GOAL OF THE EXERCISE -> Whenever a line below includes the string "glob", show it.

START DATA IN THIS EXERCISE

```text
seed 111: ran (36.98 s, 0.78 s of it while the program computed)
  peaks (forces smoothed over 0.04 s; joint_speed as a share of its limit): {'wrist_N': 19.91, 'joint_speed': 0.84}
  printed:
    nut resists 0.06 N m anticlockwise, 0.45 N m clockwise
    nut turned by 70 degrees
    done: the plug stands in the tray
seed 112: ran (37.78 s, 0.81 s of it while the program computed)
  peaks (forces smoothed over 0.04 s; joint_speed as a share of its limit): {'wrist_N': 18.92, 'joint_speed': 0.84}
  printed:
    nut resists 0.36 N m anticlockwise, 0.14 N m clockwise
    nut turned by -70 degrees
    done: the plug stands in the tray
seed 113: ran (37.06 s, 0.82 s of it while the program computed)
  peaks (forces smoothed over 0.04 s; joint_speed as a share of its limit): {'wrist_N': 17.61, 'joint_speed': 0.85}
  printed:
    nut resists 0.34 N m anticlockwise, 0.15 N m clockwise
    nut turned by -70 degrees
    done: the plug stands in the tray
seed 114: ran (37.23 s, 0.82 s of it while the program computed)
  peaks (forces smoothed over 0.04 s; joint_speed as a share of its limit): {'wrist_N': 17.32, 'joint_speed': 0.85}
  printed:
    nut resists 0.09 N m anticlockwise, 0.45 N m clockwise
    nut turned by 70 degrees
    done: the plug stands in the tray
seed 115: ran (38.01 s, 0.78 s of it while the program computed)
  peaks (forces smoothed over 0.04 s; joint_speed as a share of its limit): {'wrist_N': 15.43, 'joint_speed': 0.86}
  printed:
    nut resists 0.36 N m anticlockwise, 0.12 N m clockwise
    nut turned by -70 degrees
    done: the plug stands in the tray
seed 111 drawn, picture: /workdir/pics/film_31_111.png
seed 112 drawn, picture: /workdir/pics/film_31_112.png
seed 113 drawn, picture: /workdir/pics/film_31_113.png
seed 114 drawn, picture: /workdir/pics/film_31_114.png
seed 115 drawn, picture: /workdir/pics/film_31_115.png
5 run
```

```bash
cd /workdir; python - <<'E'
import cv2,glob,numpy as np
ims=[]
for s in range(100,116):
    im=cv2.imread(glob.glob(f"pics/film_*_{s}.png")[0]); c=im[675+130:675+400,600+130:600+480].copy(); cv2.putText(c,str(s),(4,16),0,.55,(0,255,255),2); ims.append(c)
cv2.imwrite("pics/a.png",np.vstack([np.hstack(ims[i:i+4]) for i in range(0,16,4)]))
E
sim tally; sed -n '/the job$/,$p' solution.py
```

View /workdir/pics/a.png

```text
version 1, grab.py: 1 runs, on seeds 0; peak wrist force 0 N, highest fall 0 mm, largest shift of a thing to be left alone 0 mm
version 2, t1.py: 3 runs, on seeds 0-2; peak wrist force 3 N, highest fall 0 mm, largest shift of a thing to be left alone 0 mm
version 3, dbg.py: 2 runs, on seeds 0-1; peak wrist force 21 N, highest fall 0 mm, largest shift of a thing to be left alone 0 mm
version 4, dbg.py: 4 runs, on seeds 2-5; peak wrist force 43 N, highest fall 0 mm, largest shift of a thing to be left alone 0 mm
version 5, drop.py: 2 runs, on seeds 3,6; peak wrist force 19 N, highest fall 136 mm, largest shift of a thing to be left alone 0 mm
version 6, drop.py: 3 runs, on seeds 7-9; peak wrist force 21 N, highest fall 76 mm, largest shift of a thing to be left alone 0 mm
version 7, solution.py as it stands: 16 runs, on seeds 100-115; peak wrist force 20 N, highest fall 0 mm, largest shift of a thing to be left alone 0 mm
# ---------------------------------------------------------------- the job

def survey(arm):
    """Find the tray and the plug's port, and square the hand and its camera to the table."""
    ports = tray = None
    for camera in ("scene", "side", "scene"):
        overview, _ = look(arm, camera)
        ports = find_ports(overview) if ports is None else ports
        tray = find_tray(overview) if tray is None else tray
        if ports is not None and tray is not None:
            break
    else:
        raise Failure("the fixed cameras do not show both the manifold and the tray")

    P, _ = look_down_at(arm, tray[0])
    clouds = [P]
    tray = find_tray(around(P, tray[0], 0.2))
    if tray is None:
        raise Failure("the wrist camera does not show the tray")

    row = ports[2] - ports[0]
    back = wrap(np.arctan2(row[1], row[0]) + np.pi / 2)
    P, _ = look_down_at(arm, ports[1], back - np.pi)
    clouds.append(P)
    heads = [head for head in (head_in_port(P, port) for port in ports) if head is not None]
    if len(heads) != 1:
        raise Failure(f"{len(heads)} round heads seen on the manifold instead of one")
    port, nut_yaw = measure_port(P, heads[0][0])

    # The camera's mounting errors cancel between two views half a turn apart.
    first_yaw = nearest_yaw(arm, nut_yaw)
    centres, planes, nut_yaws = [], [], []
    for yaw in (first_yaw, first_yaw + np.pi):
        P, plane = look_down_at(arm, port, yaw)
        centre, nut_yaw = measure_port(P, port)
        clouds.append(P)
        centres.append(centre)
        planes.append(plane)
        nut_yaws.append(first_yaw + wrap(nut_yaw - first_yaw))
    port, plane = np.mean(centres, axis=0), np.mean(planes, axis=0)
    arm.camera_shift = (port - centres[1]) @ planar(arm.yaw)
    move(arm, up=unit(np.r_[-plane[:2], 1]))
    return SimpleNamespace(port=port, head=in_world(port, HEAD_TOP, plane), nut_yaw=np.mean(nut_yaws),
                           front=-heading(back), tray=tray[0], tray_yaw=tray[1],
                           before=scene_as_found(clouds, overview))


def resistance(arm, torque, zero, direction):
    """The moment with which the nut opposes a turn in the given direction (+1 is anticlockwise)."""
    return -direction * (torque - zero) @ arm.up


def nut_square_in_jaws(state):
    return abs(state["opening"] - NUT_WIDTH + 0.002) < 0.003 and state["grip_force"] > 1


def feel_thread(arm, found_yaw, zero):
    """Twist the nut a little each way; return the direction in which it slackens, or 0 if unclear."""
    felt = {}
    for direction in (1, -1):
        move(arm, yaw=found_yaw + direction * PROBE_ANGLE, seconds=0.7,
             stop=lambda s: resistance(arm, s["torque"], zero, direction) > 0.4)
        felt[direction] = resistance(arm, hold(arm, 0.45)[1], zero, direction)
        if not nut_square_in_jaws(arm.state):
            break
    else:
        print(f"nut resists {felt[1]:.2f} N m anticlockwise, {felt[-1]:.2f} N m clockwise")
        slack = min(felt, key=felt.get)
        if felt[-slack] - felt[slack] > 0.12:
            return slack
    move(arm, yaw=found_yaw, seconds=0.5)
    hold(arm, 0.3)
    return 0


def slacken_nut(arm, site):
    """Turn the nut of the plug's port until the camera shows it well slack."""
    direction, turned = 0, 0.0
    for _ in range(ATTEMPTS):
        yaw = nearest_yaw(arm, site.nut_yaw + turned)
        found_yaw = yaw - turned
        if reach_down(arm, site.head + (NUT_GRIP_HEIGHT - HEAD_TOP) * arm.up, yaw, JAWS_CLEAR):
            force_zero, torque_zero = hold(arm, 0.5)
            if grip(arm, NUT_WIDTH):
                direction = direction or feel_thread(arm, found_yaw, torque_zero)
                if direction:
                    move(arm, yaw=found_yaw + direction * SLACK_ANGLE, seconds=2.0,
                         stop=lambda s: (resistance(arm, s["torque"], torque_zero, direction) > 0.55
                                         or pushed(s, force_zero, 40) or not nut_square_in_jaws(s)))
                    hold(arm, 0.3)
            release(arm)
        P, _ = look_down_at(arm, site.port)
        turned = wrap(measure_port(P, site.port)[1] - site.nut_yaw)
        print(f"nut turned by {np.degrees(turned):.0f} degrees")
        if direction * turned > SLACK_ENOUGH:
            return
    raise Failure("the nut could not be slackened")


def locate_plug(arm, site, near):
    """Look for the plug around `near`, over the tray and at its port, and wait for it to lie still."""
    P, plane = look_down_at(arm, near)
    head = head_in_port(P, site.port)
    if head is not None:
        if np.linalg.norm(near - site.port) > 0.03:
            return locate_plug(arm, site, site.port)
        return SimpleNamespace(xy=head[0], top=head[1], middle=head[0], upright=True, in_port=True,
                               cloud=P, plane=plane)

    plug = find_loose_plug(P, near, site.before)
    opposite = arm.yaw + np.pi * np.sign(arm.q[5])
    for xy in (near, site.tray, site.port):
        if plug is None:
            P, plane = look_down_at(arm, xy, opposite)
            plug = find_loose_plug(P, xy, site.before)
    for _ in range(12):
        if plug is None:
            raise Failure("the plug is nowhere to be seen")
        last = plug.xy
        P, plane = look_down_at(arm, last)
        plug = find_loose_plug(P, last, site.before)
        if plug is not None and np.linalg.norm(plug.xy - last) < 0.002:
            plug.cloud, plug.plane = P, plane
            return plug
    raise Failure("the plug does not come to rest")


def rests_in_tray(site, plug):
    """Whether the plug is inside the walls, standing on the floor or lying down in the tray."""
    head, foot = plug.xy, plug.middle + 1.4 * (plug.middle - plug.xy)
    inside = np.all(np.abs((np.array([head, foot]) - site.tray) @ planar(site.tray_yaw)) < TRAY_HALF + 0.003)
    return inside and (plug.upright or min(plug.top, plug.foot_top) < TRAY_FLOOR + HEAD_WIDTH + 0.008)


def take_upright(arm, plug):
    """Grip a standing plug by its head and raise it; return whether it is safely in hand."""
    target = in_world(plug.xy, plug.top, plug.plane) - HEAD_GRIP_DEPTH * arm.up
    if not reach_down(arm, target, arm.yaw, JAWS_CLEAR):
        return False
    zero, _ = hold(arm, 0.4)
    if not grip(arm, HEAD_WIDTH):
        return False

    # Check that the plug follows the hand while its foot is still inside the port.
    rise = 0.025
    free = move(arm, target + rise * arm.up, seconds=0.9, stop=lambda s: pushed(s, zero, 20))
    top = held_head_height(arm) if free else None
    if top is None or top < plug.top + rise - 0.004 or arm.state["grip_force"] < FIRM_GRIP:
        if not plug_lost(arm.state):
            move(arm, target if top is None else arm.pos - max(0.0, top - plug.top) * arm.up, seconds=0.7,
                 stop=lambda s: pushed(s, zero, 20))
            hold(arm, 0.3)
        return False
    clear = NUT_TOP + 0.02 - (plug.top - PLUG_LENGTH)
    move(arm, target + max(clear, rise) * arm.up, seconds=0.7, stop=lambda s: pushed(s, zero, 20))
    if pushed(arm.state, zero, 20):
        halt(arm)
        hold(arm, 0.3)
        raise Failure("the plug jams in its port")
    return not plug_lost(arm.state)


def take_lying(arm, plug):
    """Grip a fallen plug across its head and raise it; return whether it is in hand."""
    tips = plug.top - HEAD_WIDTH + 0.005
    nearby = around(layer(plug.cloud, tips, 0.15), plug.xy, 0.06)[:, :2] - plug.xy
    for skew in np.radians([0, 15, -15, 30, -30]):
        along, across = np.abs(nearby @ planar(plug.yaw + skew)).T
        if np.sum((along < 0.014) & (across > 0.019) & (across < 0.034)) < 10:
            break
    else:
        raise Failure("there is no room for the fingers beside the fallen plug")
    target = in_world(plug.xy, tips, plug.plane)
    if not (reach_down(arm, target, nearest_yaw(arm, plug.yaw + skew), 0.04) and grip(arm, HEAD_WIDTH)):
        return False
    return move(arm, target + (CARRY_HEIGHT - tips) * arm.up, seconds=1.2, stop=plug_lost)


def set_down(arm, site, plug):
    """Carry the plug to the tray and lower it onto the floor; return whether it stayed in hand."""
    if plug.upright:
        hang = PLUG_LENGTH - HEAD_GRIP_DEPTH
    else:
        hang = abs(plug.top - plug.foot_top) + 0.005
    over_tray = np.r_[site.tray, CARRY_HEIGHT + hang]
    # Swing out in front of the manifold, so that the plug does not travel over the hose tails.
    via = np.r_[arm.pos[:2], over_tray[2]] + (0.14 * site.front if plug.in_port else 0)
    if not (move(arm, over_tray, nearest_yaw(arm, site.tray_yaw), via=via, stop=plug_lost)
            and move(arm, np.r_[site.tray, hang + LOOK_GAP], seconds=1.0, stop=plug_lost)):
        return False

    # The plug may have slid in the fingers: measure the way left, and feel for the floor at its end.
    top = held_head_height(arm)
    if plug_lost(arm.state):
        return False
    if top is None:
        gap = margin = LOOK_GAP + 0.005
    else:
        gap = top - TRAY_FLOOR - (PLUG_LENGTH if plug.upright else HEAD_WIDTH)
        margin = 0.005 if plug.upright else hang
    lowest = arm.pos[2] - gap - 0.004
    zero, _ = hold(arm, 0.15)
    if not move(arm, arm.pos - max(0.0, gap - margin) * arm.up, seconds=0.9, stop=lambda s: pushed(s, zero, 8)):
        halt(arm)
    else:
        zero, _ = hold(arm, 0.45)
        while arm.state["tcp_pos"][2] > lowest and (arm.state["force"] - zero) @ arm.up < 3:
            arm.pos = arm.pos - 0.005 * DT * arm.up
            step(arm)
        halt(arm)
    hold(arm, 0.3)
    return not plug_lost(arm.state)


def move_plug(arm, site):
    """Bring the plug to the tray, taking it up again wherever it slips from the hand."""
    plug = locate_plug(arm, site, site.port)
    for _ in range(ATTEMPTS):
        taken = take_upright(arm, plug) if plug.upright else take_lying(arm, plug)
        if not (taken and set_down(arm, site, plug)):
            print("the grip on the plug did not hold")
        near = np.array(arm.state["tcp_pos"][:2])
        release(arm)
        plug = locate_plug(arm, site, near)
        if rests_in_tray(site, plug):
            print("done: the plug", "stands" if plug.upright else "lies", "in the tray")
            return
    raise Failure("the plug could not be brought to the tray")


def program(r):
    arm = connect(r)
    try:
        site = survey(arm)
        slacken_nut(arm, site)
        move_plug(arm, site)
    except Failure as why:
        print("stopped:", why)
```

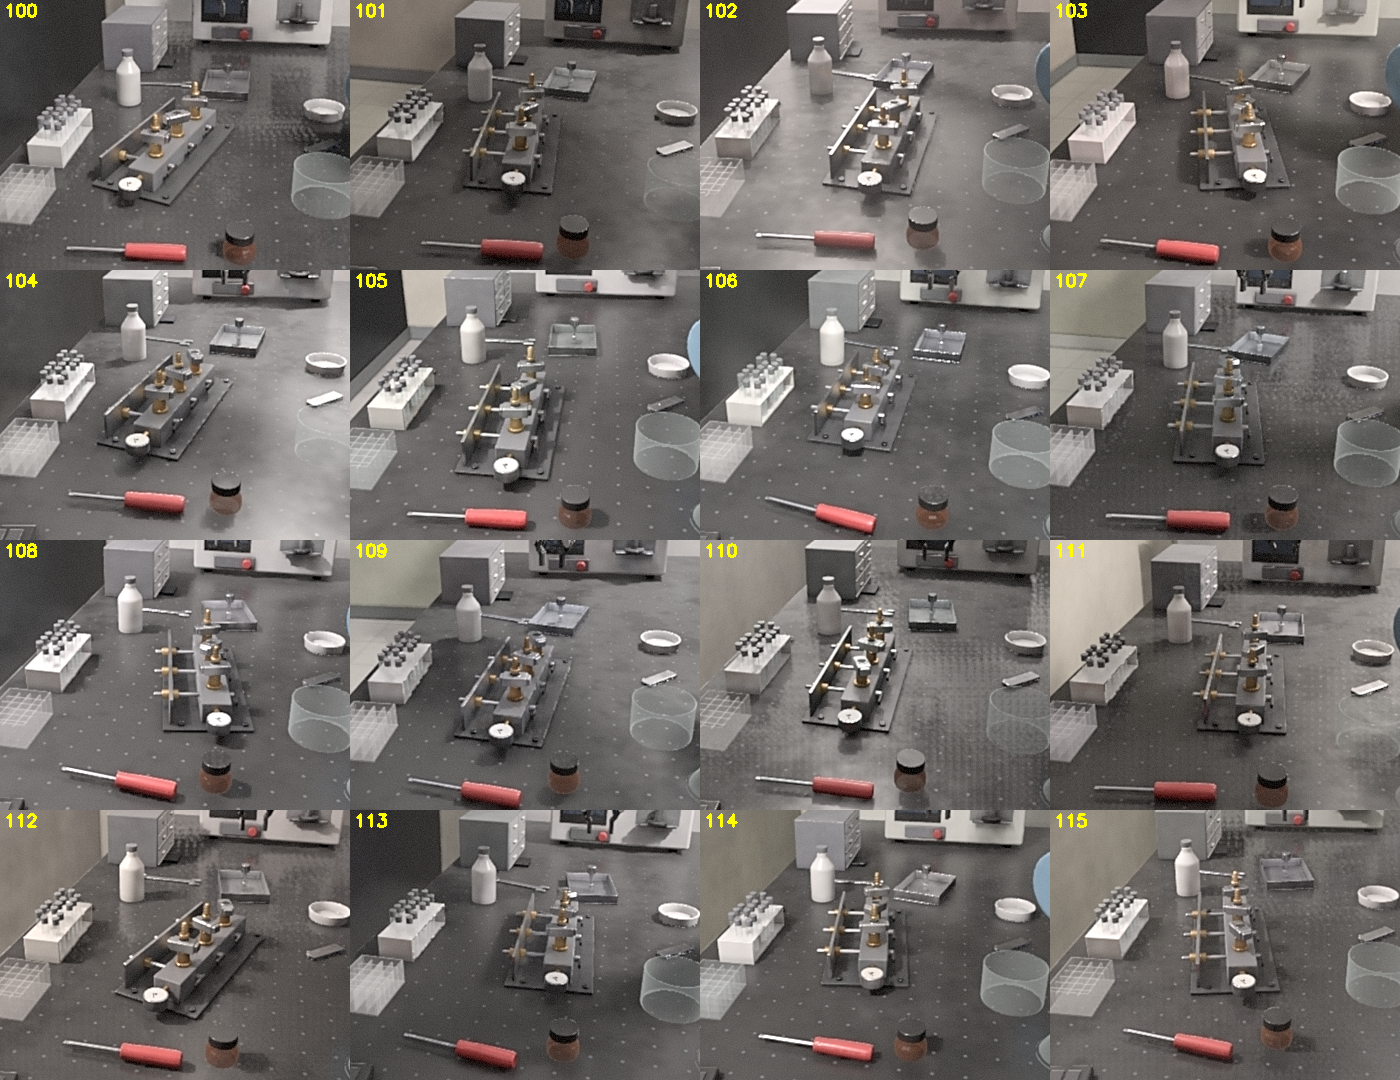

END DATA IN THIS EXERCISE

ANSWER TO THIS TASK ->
import cv2,glob,numpy as np
    im=cv2.imread(glob.glob(f"pics/film_*_{s}.png")[0]); c=im[675+130:675+400,600+130:600+480].copy(); cv2.putText(c,str(s),(4,16),0,.55,(0,255,255),2); ims.append(c)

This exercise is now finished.